Профессор Краснопольский вёл у нас в университете курс философии. Ему было чуть за семьдесят. Седой, степенный старик с врождённой интеллигентностью в голосе, в походке, в общении. Да и седина у него была какая-то особенная, с голубизной. Я, тогда ещё молодой аспирант, работавший над написанием диссертации, часто обращался к Вениамину Андреевичу за советом. Иногда он давал мне почитать редкие книги из своей личной библиотеки: Шопенгауэр, Фридрих Ницше, Николай Бердяев, Павел Флоренский...

Как-то раз, он попросил меня помочь ему отремонтировать камин. Профессор жил один в большом красного кирпича старинном доме с мезонином, оставшемся в наследство от прабабушки – потомственной саратовской дворянки. Два раза в неделю к нему приходила экономка – пожилая женщина по фамилии Шушинская, которую Вениамин Андреевич ласково называл «Шушей». Она ходила на рынок за продуктами, готовила еду, прибиралась в комнатах, следила за садом и выполняла ещё кучу всяких обязанностей. Учёный был полностью погружен в науку и старался не обременять себя бытовыми проблемами…
Работа с камином много времени не заняла. Я быстро заменил прогоревшие петли на решетке, закрепил на растворе несколько выпавших кирпичей и прочистил дымоход. Управился к обеду. Шуша приготовила щи с бараниной, напекла пирогов с яблоками и мы все вместе с аппетитом отобедали в гостиной. Потом профессор достал из шкафа красивый хрустальный графин и два, похожих на вазочки бокала.


– А не хлебнуть ли нам после трапезы немножко коньячку под кофе. Знаете, молодой человек, я пью коньяк уже свыше пятидесяти лет – подумать только! Всегда в мизерных дозах. Он меня бодрит.

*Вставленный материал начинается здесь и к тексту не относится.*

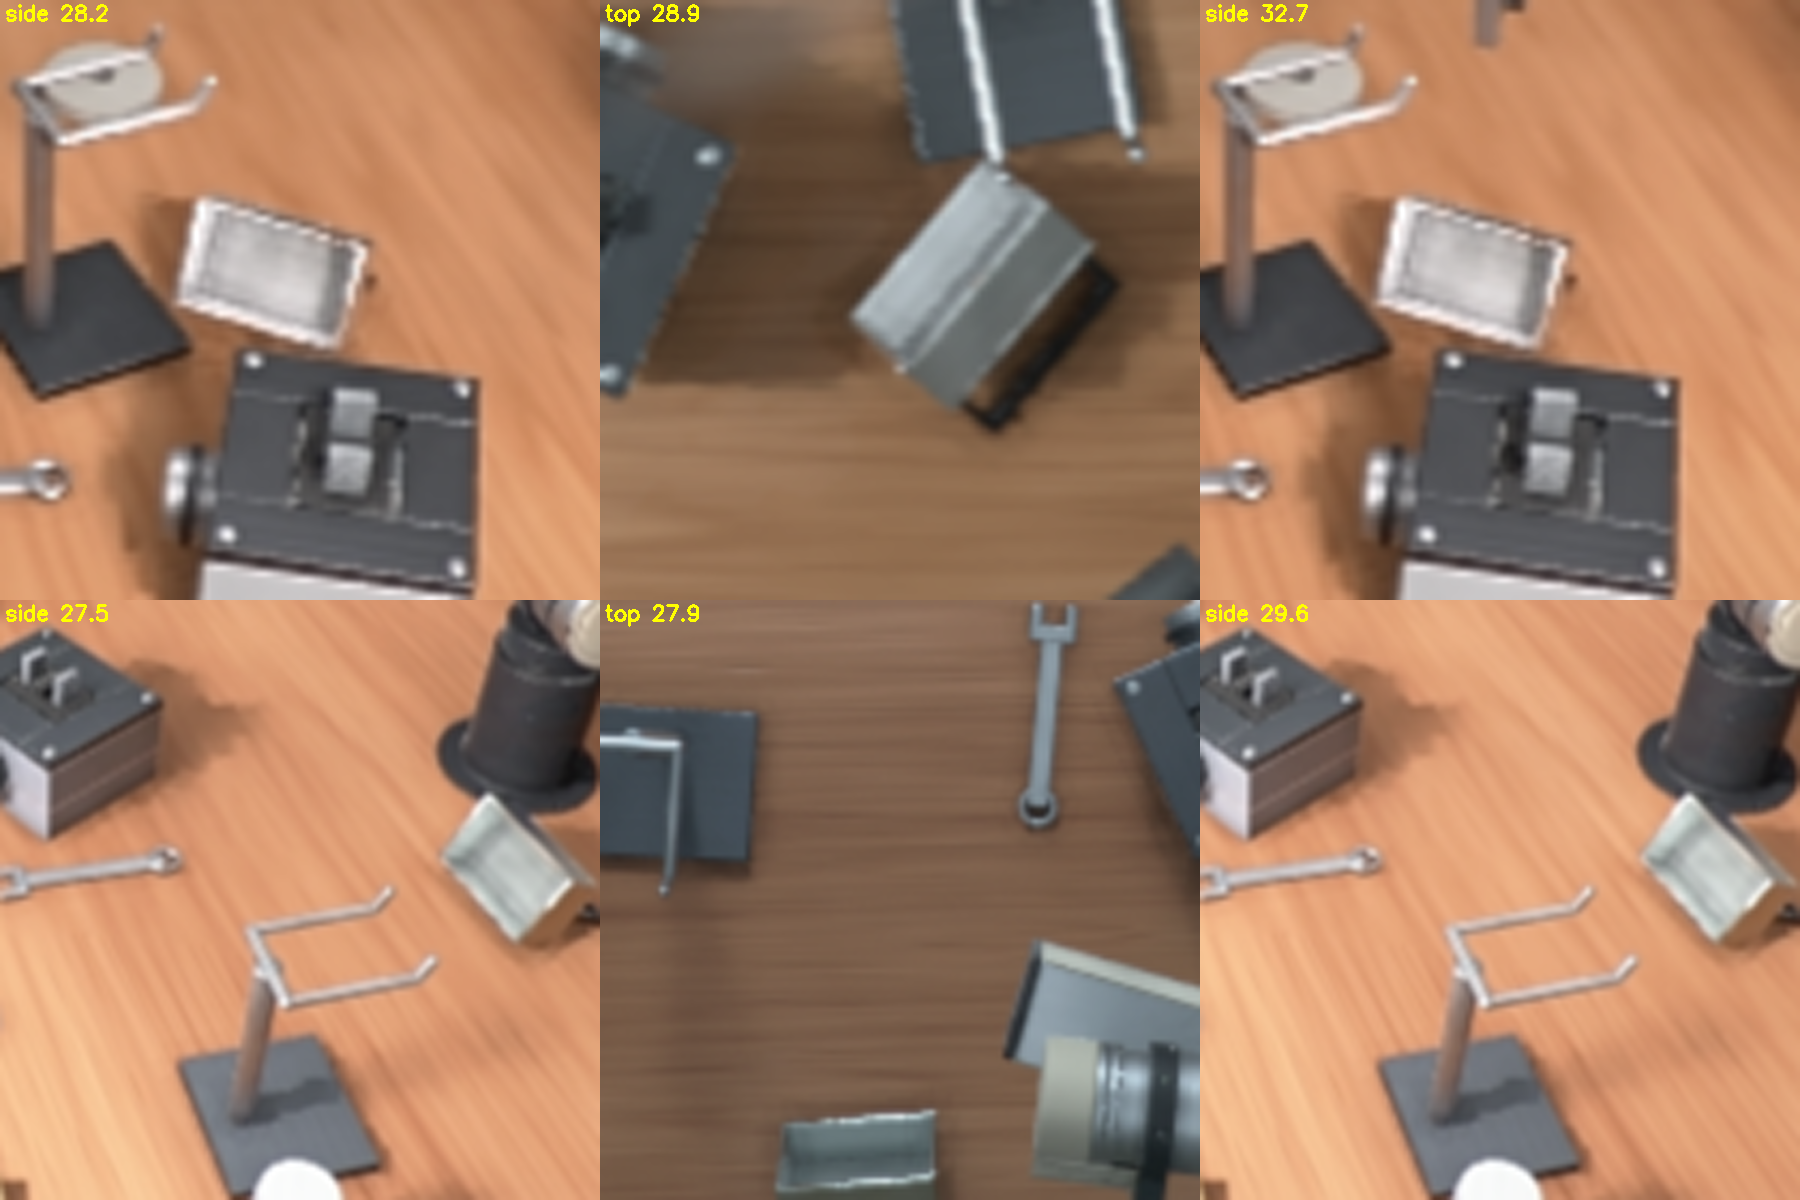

Держа на весу, меж пальцев, бокалы он чуть плеснул в них золотистого напитка и, заметив мой удивлённый взгляд, объяснил:
Коньяк любит, чтобы его согрели в руках. Это придаёт ему некоторую мягкость и усиливает аромат, а употреблять его надо медленно и помалу.
Потом он стал набивать трубку, тщательно утрамбовывая каждую щепотку табака, отчего на лбу появились складки, и побагровел косой, перечёркивающий лоб справа налево, широкий шрам. Я давно хотел спросить у него про этот шрам. Откуда он? Вроде бы на войне Краснополький не был, в боях не участвовал. Может в жёсткой схватке с бандитами «заработал» он такую отметину? Мне показалось, что сейчас наступил подходящий момент для такого разговора и решился:


– Скажите, Вениамин Андреевич, если не секрет, конечно, а что за травма оставила вам на память такую отметину?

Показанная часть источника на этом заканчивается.